One scenic pullout along the Chuckanut Drive seemed especially
promising, with dirt paths disappearing over the steep bank. A young man with a
dog on a leash bounded up out of the woods, exuberant about the beautiful,
sunny weather. “Where does this trail go?” I asked. “To the beach!” he
responded, so I set out through the forest in the direction he’d come from.

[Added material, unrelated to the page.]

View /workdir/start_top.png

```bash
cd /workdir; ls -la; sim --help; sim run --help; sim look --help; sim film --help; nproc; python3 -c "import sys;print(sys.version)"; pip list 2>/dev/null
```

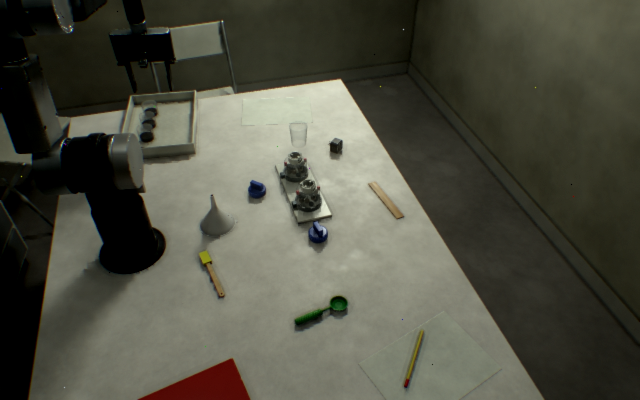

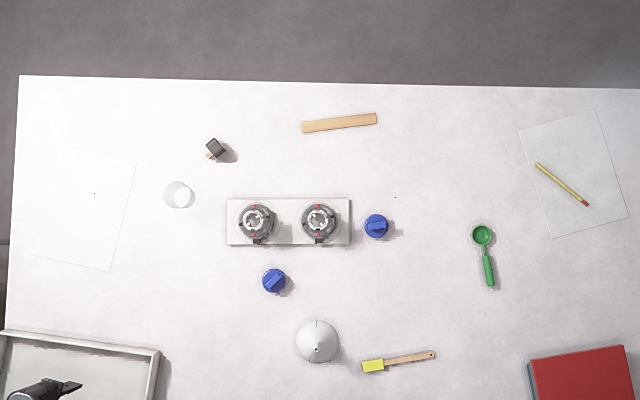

Waves push an odd collection of things up on shore as the tide goes in and out. In the wrack line, scavengers of all kinds can find crabs, algae, shells, and more. |
The trail soon became a bit of a bushwhack among lush thickets of sword
fern and the holly-like leaves of Oregon grape. Finally, through the cedar
boughs, I spotted the ocean. From deep shade I entered bright sun on a stretch
of beach intersected by toes of bedrock and strewn with giant boulders. After
taking in the view of misty islands and blue waves, a sliver of bright purple
shell in the wrack line caught my eye. The little ridge of debris pushed up by
waves is an important resource for scavengers, and I scanned it for interesting
bits, too. The bright reddish-purple shell of a shore crab contrasted
brilliantly with a heap of vivid green seaweed. It wasn’t food for my belly,
but nourishment for my eyes.
Waves push an odd collection of things up on shore as the tide goes in and out. In the wrack line, scavengers of all kinds can find crabs, algae, shells, and more. |
Soon I saw an odd pattern of sunken circles in the sand. Puzzling for a
second, a half-formed thought nudged me to look around. Anemones! Of
course! A flood of memories from
teaching at an outdoor school in California washed over me. I’d stumbled on
tidepools. This zone of constant flux is no day at the beach for the critters
who must adapt to the see-saw of wet-dry, dark-light, warm-cold, and more or
less saline conditions. Those who have adapted to this environment are amazing.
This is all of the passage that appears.